Go code with ChatGPT
Using AI to write idiomatic Go
Since a few months, as I am in the process of switching career from DevOps/SRE to Backend Engineering, I have started to improve my Golang knowledge and learn Backend development skills. I am a big fan of podcasts, and so I have started to listen to the excellent Backend Banter Podcast. A few days ago, I stumbled upon an episode featuring Natalie Pistunovich. She is an OpenAI Ambassador and Google Developer Expert for Go, and so I wasn’t surprised the interview focused on using ChatGPT when coding in Go. The episode is really informative, and I suggest everybody interested in using ChatGPT for code generation, and particularly to generate Go code, to listen to it. But the episode left me wondering: how good would ChatGPT be in converting existing code from another language to Go?
I am interested also in open social networks, both ActivityPub (used by Mastodon) and the recently released ATProto (used by BlueSky). While both platforms are fascinating and have a bright future, I am leaning towards BlueSky lately, both technically (ATProto allow true nomadic profiles) and regarding the content on the networks (Mastodon is having an antisemitic problem since the Israel-Gaza war). Anyway, while studying the ATProto protocol and APIs, I have found this example Python code, which allows posting to BlueSky from the command line. The code is simple and concise, and so I thought it was going to be a great test to see how well ChatGPT can translate code from one language to another.
The first step I took was to feed ChatGPT the Python code and ask it to generate the equivalent Go 1.22 code. The code generated compiled, and it worked without issues. As you can see, the code was organized in a nice way, with the structs and variables on the top of the listing, followed by the functions. Interestingly, the imports have been converted in an intelligent way, using the Go Standard Library instead of adding external dependencies.
The second step I took was to ask ChatGPT to break the code into modules, generating idiomatic Go and using best practices when splitting the code. Again, ChatGPT generated working code, which compiled without errors or warnings. The code was split in logical modules, producing an easily understandable structure. Interestingly, a few external dependencies were added to the go.mod file, however they were not used; a quick go mod tidy cleaned up this “issue”.

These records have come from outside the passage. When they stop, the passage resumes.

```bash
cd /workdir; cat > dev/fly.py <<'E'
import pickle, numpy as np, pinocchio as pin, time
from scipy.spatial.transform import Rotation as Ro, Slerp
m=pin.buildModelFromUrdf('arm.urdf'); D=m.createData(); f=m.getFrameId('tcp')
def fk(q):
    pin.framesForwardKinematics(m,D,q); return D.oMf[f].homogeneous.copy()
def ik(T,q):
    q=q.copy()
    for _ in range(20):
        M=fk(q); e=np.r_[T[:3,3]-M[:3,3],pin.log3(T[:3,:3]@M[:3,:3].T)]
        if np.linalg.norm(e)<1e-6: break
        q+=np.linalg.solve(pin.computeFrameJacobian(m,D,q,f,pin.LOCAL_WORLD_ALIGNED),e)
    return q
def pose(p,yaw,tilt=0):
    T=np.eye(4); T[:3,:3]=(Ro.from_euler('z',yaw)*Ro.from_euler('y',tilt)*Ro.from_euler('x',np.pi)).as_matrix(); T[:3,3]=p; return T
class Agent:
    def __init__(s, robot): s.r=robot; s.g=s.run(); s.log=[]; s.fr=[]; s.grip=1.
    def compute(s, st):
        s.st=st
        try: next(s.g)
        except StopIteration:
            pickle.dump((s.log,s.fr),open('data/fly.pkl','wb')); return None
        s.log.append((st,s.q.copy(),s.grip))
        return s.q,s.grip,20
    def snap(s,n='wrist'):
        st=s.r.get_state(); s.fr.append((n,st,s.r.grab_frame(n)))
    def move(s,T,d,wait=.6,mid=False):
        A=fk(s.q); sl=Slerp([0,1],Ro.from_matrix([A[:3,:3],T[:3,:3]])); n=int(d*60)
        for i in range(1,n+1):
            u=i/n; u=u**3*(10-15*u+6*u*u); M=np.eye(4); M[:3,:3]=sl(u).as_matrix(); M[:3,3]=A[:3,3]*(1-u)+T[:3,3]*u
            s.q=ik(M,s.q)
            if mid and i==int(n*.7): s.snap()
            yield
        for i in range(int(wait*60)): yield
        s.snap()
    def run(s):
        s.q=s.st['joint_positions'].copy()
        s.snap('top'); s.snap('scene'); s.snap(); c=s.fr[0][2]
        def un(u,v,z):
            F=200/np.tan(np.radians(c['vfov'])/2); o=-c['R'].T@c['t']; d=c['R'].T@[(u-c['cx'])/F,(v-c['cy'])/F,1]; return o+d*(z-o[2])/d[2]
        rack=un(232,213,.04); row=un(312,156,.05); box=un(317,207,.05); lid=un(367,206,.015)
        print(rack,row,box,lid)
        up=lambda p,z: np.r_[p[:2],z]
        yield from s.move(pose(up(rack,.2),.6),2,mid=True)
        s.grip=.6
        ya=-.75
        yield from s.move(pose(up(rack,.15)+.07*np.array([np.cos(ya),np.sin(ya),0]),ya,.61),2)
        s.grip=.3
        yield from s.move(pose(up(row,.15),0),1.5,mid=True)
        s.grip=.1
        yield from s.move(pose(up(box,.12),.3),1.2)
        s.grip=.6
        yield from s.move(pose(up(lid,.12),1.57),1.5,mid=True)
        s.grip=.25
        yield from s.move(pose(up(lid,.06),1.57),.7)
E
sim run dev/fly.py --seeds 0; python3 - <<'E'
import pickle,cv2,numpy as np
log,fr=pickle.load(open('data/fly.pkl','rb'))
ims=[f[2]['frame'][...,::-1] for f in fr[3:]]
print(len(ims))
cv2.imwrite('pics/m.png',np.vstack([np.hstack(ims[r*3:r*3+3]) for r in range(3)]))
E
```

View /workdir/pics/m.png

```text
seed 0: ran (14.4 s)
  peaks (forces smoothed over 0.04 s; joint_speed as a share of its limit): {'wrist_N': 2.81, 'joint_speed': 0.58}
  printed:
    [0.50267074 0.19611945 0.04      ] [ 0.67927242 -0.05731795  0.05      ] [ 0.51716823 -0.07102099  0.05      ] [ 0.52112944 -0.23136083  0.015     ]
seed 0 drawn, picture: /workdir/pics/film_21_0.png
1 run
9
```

My last step was to experiment with adding features to my code. I asked ChatGPT to add a parameter to allow customizing the published date of a post. This time the code did not fit the original structure. The amended PostToBsky() function was added to the wrong package, and the code was not consistent with the existing code. A quick guided fix later (thanks VSCode!) and the code compiled. Then I found the issue. When asking to generate the new feature, I didn’t specify Go version 1.22. Interesting. Another interesting difference was the use of fmt.Printf instead of log.Fatalf, which needed a manual fix as well. Not a breaking problem, but not consistent with the rest of the code generated.

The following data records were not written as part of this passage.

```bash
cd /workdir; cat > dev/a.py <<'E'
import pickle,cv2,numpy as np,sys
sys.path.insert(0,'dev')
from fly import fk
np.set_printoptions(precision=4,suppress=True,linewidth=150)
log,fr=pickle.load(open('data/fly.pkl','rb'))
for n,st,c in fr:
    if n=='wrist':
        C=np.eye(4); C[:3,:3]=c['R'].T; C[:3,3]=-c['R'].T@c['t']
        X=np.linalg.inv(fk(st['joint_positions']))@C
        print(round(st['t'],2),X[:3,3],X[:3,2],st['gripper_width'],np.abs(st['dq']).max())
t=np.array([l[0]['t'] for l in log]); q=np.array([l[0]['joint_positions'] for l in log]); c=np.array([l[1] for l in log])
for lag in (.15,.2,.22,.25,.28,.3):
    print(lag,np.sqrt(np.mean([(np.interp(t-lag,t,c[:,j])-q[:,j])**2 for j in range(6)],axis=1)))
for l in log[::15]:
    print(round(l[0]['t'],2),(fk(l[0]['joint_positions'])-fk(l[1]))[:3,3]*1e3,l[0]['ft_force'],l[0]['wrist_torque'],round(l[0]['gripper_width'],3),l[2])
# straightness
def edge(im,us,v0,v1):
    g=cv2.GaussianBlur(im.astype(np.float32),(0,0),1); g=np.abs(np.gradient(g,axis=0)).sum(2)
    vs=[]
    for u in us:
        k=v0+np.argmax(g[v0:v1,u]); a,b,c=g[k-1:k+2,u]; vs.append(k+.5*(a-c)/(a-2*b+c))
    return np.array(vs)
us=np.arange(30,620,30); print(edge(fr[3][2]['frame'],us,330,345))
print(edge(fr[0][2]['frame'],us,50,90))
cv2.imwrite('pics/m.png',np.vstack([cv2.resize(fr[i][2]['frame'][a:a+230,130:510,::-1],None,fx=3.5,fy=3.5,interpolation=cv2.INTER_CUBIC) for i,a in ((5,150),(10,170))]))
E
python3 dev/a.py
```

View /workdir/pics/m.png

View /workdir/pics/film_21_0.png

Another point to notice is that not all types were placed in their dedicated file (pkg/utils/types.go ). I did notice two struct in the file containing utility functions (pkg/utils/utils.go ). Another manual fix and all looks proper. All considered, I am very happy with the experiment. ChatGPT managed to produce not only working code, but code that looks idiomatic and manage all error returns, which often is ignored when writing Go code.
To conclude, the lesson is that ChatGPT can produce great code, and can be extremely helpful when translating old code from a programming language to another. Especially Go code, with its opinionated approach, its enforced layout and limitations in personal style, is a perfect target for code generation; perhaps with a less opinionated language like C the story would have been different. Obviously, the code generated should not be taken at face value; an expert look is needed, and some manual adjustments are still necessary both to organize and make all functions aligned in some details. In more complex cases, more in-depth code reading is a must. However, the use of AI can tremendously speed up translating and refactoring old code, either to take advantage of a new programming language or in the case of lacking expertise to manage old code (hello COBOL and Visual Basic code bases!). In any case, black-box testing is a necessary step to take before releasing in production such converted code. But the boost in productivity cannot be ignored. I have a few years of experience writing Go code, but very little knowledge of Python (I can “glue” together some APIs if needed, but nothing longer than a few tens or lower hundreds lines of code). Manually translating longer code bases, or rewriting from scratch a more complex solution, would be more time consuming. Using AI to assist can allow massive time savings that can be reinvested in improving the translated code and use our expertise in with a known language and environment.